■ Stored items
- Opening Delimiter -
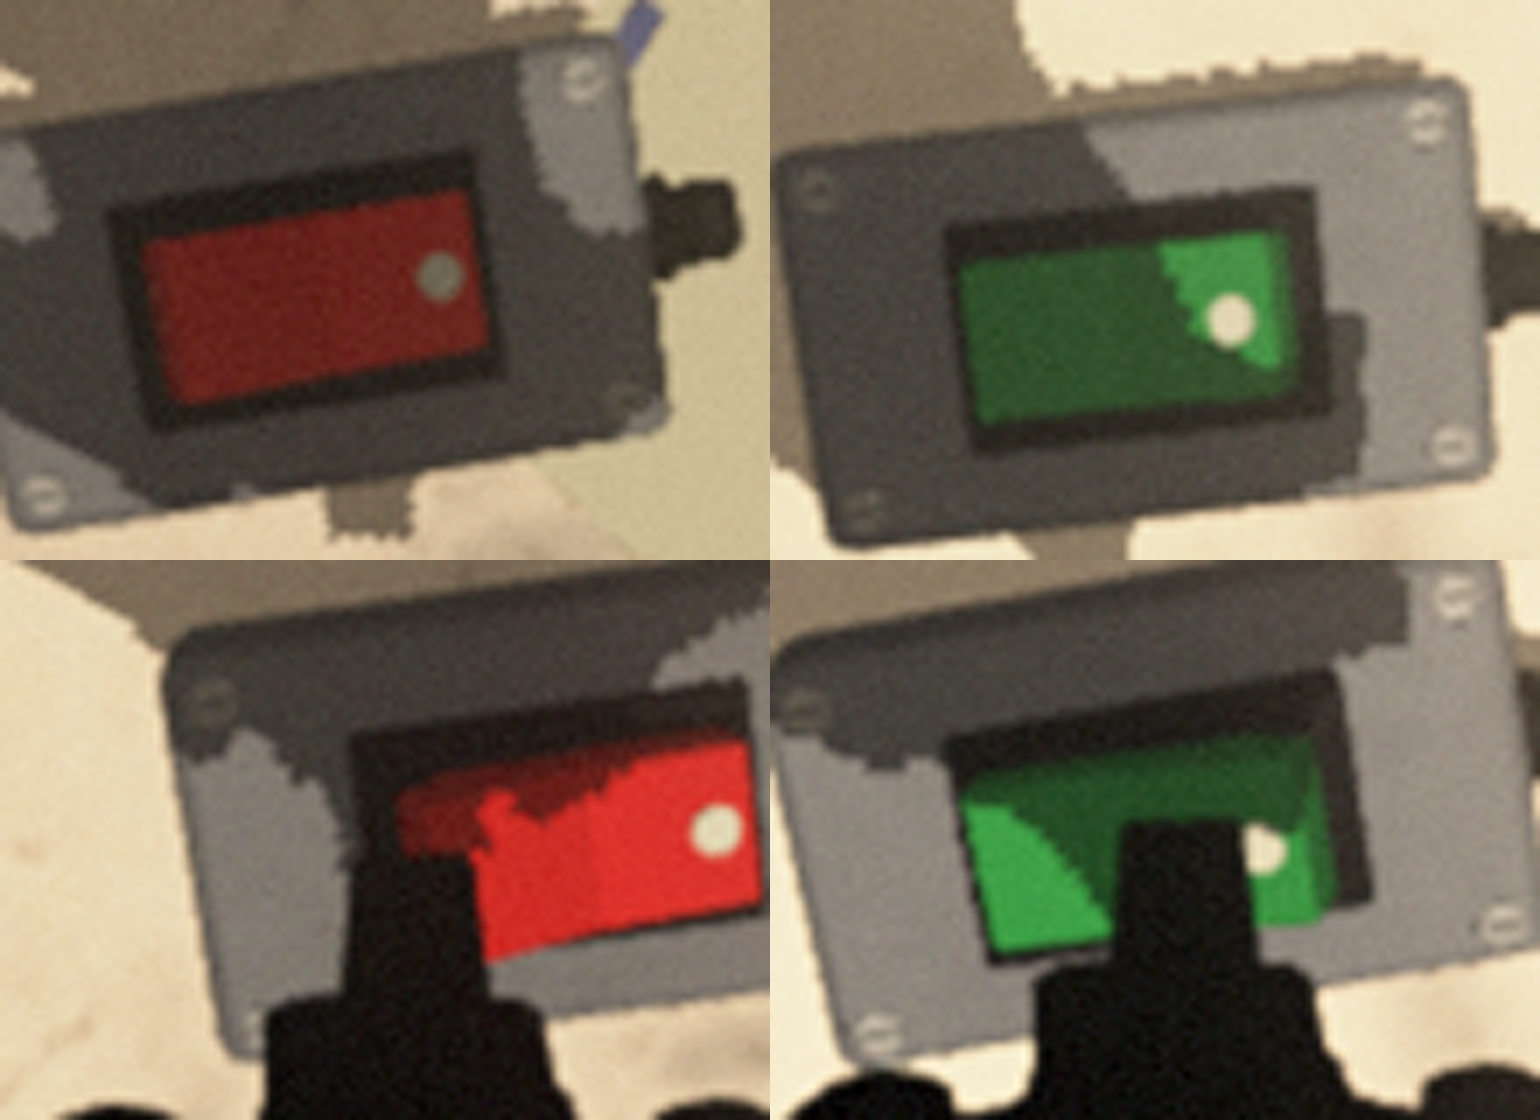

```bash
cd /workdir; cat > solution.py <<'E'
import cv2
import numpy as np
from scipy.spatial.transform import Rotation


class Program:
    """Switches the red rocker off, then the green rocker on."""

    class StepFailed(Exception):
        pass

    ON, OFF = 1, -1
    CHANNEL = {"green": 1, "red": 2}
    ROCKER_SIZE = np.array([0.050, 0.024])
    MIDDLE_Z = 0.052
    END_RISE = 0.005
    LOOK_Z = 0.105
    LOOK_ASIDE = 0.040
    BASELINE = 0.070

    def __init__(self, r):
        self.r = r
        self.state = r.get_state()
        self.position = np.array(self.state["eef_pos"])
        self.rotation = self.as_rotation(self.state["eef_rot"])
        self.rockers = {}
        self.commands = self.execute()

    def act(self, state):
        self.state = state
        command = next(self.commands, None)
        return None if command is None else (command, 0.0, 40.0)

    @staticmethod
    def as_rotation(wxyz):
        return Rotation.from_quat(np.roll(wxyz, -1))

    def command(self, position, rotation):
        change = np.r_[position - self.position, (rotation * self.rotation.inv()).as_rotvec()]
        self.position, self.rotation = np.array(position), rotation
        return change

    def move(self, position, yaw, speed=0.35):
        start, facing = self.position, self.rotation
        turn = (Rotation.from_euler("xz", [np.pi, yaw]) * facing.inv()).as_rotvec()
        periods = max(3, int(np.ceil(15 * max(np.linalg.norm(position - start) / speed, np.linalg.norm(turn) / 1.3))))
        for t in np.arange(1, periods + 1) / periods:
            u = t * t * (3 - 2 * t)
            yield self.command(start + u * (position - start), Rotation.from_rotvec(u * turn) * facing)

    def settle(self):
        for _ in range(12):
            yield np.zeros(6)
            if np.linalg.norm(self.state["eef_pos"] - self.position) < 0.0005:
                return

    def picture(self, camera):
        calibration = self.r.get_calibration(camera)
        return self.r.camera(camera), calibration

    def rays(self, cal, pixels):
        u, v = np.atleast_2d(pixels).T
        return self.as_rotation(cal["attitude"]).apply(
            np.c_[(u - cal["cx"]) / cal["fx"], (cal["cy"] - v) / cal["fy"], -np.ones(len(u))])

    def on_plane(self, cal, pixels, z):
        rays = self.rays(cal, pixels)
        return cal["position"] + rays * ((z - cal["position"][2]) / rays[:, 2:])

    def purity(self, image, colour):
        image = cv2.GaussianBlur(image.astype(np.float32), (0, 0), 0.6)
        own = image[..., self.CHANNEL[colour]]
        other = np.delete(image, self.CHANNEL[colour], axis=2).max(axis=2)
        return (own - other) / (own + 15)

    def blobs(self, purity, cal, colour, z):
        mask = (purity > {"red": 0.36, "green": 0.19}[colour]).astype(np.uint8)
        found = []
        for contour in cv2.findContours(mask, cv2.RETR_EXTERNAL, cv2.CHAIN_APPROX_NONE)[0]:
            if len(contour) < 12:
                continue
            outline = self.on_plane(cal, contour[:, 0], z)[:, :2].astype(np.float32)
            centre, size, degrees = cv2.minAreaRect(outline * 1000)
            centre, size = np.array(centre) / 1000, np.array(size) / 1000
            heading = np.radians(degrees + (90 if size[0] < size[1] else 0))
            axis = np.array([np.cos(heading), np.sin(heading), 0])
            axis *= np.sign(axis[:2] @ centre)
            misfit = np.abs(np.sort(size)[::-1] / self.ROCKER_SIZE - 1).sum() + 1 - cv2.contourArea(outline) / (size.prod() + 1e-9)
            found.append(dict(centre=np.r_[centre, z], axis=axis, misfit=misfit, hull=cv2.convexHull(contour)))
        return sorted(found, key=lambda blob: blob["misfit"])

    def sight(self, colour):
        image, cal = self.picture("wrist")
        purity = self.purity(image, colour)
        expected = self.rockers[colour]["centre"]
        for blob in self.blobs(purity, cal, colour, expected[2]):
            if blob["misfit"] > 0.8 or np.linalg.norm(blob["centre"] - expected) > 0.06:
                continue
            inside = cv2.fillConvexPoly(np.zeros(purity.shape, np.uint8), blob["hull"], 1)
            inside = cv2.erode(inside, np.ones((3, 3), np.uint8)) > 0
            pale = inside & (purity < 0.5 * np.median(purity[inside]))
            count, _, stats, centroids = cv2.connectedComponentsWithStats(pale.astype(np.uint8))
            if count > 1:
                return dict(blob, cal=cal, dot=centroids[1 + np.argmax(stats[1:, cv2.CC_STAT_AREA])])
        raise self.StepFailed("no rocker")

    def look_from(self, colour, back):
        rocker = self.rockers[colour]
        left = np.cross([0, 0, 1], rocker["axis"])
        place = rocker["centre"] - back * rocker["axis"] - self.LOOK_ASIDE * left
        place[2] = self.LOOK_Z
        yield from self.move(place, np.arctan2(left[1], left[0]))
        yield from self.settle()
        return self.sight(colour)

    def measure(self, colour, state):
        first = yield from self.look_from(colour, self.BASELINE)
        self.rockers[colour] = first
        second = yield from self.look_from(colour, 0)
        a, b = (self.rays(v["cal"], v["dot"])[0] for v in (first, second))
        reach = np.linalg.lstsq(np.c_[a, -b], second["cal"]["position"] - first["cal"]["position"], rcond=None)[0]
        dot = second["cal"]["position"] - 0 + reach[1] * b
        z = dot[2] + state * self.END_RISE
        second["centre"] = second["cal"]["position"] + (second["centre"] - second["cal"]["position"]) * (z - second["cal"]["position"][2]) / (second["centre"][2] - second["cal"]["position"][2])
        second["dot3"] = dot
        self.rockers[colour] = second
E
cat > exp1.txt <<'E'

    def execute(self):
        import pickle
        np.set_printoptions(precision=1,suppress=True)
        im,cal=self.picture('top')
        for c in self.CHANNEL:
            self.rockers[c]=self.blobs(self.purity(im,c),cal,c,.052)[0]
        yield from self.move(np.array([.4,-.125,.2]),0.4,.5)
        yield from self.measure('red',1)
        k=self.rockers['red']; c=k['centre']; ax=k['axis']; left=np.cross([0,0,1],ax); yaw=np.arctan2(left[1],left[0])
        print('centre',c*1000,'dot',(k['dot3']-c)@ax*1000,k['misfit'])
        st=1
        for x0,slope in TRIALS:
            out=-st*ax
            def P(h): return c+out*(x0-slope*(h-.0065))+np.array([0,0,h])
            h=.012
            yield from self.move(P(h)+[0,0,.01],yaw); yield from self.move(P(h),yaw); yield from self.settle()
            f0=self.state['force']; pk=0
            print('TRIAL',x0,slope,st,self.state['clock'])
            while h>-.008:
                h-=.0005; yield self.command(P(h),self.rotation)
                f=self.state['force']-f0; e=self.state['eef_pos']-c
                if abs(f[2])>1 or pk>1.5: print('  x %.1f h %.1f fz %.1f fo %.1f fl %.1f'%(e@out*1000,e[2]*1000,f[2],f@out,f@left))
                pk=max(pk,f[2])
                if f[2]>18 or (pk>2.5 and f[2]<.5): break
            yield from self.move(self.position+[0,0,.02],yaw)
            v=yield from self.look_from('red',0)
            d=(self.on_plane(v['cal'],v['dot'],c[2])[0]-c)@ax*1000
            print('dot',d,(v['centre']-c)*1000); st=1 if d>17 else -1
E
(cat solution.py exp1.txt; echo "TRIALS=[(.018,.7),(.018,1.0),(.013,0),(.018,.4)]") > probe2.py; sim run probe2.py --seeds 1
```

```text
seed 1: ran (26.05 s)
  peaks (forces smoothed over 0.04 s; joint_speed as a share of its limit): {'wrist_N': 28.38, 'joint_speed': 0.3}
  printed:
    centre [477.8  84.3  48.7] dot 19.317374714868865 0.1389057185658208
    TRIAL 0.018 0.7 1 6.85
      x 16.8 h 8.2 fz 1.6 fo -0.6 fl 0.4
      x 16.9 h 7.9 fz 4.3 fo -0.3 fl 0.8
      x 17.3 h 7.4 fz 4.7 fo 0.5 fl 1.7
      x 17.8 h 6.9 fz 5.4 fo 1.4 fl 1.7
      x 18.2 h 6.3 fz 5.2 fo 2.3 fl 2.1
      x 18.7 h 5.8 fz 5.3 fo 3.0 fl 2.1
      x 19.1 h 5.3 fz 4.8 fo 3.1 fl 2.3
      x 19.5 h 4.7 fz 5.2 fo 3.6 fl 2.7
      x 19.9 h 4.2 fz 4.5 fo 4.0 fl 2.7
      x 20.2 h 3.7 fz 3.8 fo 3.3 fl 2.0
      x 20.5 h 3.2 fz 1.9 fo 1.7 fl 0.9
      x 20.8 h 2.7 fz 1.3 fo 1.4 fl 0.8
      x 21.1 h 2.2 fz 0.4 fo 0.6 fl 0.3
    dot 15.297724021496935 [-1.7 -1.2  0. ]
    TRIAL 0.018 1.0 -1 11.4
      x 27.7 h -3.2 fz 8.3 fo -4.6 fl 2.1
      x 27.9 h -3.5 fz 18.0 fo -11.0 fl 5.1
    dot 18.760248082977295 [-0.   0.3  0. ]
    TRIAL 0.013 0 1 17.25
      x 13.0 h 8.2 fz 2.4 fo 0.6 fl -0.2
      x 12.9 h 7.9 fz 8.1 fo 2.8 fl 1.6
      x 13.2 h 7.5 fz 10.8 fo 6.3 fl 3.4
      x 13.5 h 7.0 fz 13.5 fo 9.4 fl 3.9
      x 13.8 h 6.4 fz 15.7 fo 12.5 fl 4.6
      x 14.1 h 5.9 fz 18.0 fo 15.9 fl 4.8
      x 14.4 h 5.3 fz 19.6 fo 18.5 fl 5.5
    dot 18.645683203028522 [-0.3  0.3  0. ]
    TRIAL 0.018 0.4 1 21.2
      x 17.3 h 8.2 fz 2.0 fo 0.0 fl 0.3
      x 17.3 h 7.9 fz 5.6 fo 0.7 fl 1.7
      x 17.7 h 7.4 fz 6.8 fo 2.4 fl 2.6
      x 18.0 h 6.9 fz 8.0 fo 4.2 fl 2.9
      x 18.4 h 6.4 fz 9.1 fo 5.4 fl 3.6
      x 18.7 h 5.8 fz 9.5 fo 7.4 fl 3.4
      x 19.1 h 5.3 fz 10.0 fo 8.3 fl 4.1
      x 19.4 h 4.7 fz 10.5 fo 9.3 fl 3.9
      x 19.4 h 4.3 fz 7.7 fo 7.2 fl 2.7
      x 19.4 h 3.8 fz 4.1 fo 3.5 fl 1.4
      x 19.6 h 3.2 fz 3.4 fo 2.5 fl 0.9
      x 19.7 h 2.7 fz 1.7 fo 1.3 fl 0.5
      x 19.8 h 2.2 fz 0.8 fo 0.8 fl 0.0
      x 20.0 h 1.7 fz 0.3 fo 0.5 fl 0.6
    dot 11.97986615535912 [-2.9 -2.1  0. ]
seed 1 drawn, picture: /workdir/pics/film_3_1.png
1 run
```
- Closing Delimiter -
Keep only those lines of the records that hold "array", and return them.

    ROCKER_SIZE = np.array([0.050, 0.024])
        self.position = np.array(self.state["eef_pos"])
        self.position, self.rotation = np.array(position), rotation
            centre, size = np.array(centre) / 1000, np.array(size) / 1000
            axis = np.array([np.cos(heading), np.sin(heading), 0])
        yield from self.move(np.array([.4,-.125,.2]),0.4,.5)
            def P(h): return c+out*(x0-slope*(h-.0065))+np.array([0,0,h])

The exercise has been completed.